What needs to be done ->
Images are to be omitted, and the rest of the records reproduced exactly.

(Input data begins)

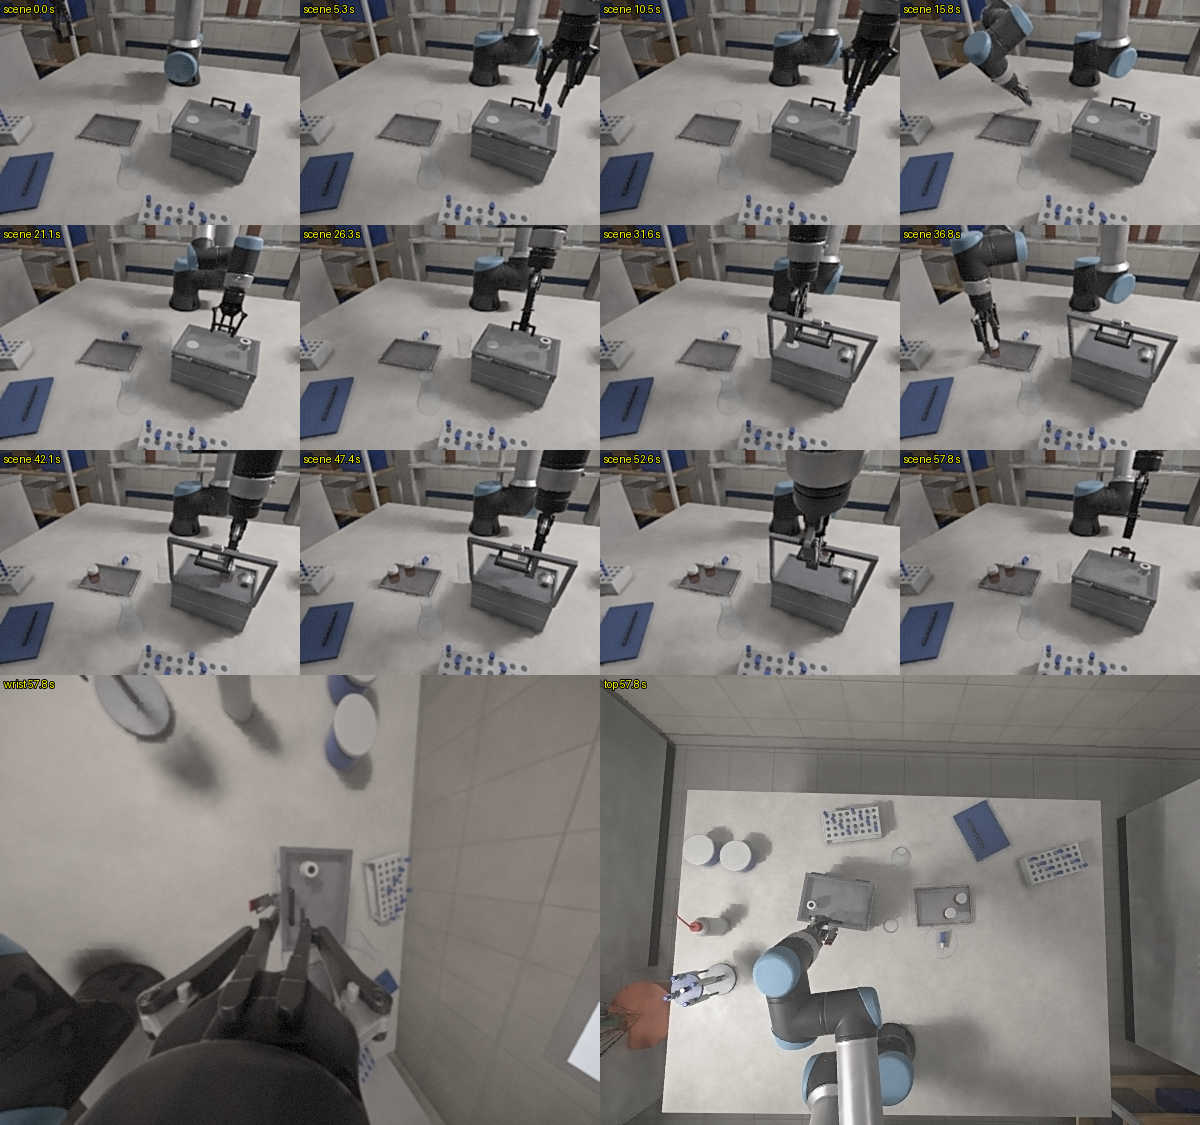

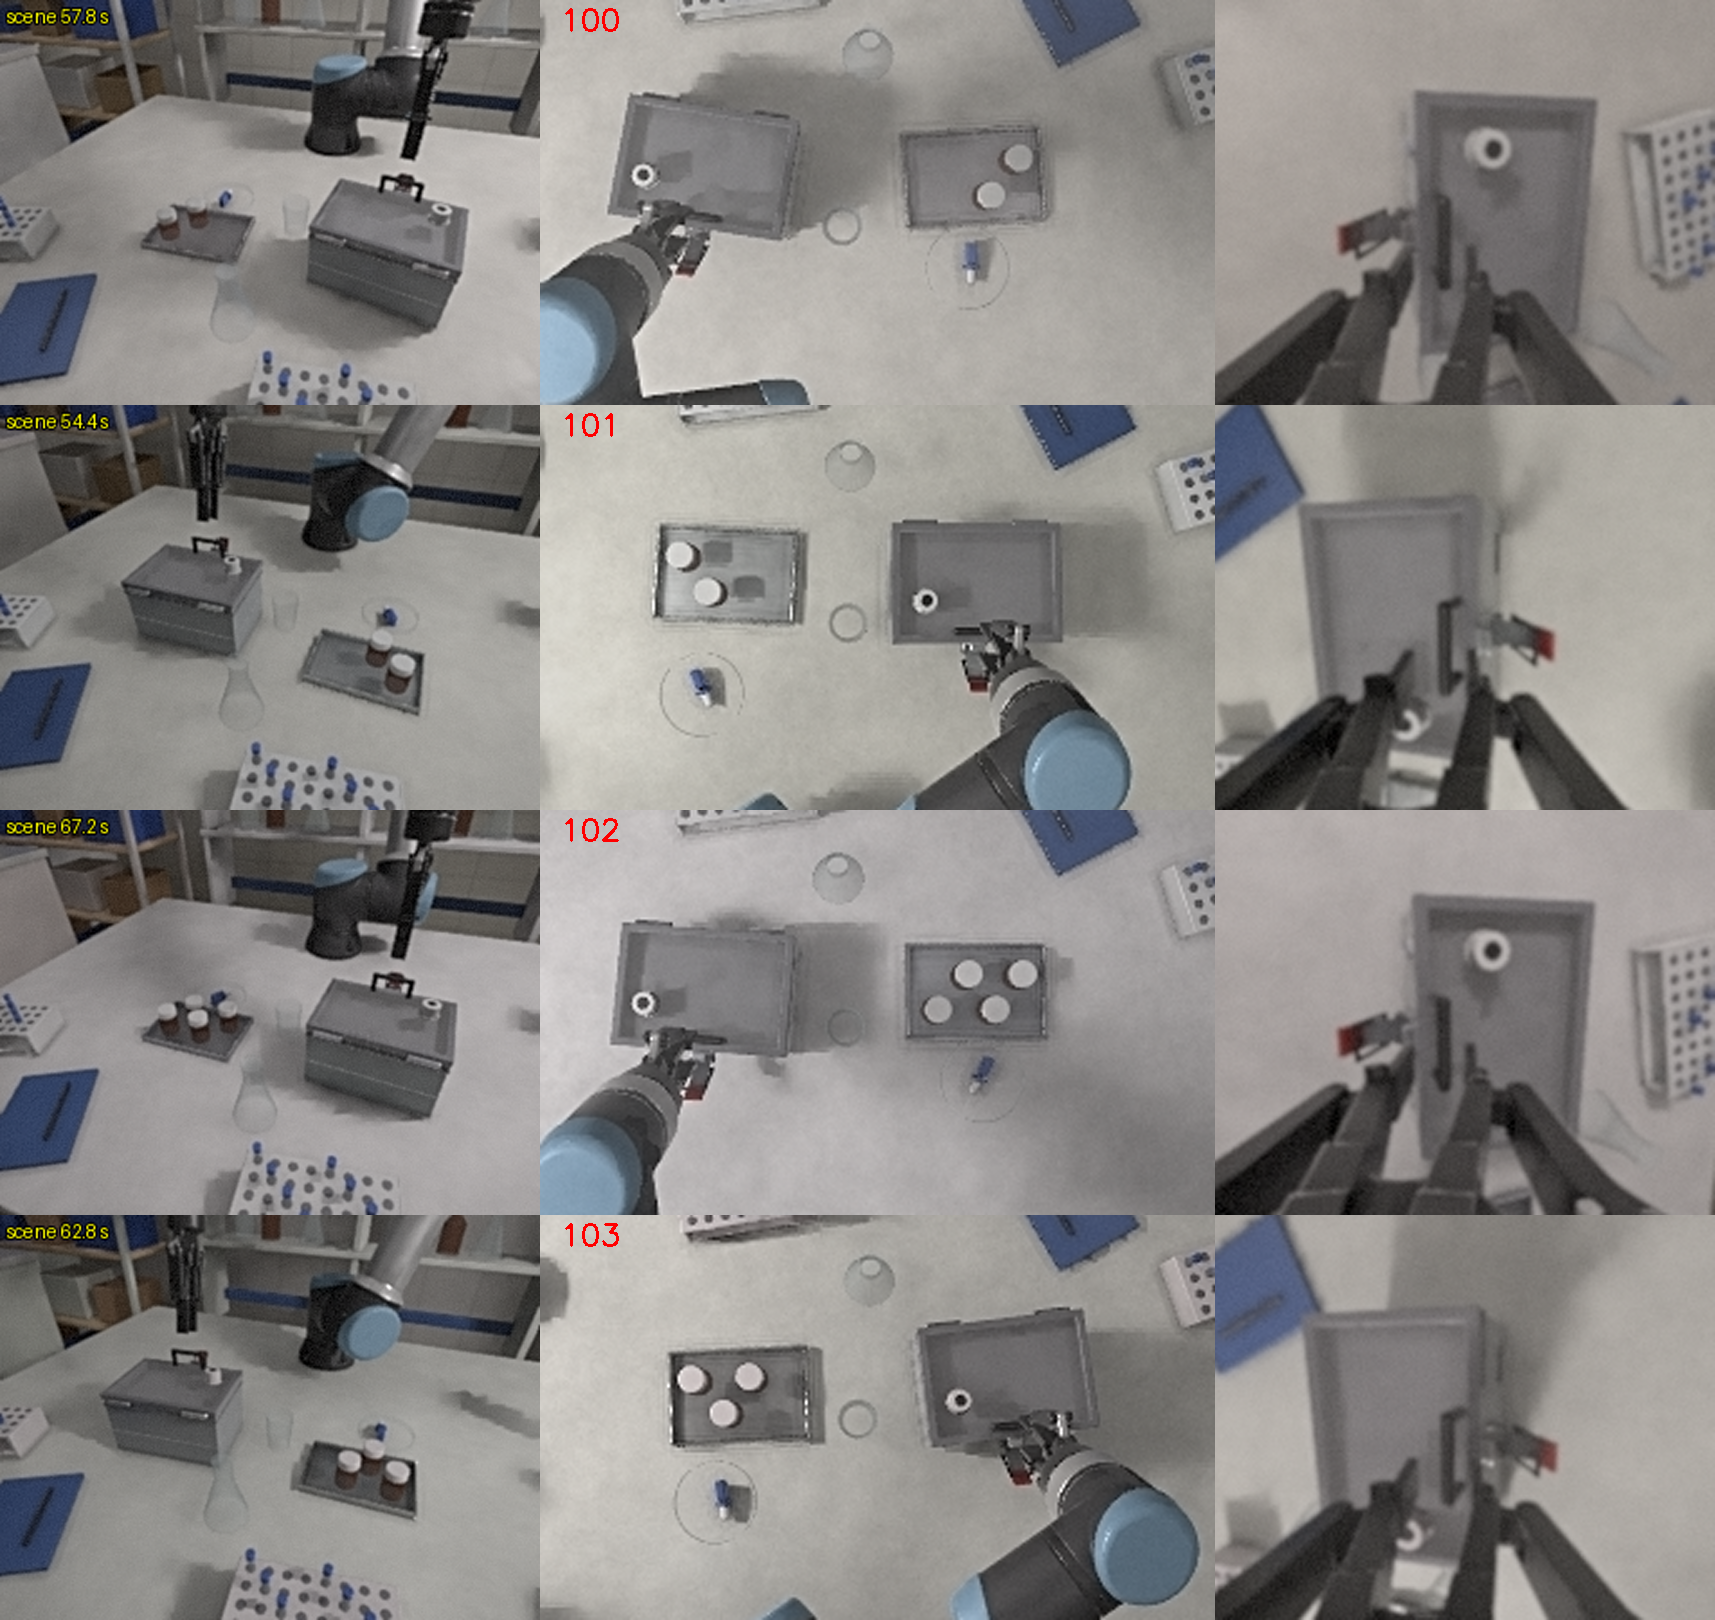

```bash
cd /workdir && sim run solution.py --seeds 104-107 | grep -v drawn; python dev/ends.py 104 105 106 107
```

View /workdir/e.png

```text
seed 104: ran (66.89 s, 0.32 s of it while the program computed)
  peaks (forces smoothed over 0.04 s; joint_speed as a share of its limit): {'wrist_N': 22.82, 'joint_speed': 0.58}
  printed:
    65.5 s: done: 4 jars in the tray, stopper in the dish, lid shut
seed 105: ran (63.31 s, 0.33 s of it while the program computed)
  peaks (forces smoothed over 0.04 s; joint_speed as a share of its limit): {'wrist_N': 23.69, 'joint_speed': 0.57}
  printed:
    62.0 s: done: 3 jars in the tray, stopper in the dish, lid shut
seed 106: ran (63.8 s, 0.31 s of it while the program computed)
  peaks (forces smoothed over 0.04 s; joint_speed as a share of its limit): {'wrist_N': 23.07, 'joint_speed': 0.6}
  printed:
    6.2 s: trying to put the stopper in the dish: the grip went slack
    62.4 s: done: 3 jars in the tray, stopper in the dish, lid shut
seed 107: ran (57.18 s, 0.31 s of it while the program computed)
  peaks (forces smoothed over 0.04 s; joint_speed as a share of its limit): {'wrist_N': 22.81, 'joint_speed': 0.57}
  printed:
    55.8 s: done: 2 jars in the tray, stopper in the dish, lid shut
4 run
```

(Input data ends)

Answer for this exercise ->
```bash
cd /workdir && sim run solution.py --seeds 104-107 | grep -v drawn; python dev/ends.py 104 105 106 107
```

View /workdir/e.png

```text
seed 104: ran (66.89 s, 0.32 s of it while the program computed)
  peaks (forces smoothed over 0.04 s; joint_speed as a share of its limit): {'wrist_N': 22.82, 'joint_speed': 0.58}
  printed:
    65.5 s: done: 4 jars in the tray, stopper in the dish, lid shut
seed 105: ran (63.31 s, 0.33 s of it while the program computed)
  peaks (forces smoothed over 0.04 s; joint_speed as a share of its limit): {'wrist_N': 23.69, 'joint_speed': 0.57}
  printed:
    62.0 s: done: 3 jars in the tray, stopper in the dish, lid shut
seed 106: ran (63.8 s, 0.31 s of it while the program computed)
  peaks (forces smoothed over 0.04 s; joint_speed as a share of its limit): {'wrist_N': 23.07, 'joint_speed': 0.6}
  printed:
    6.2 s: trying to put the stopper in the dish: the grip went slack
    62.4 s: done: 3 jars in the tray, stopper in the dish, lid shut
seed 107: ran (57.18 s, 0.31 s of it while the program computed)
  peaks (forces smoothed over 0.04 s; joint_speed as a share of its limit): {'wrist_N': 22.81, 'joint_speed': 0.57}
  printed:
    55.8 s: done: 2 jars in the tray, stopper in the dish, lid shut
4 run
```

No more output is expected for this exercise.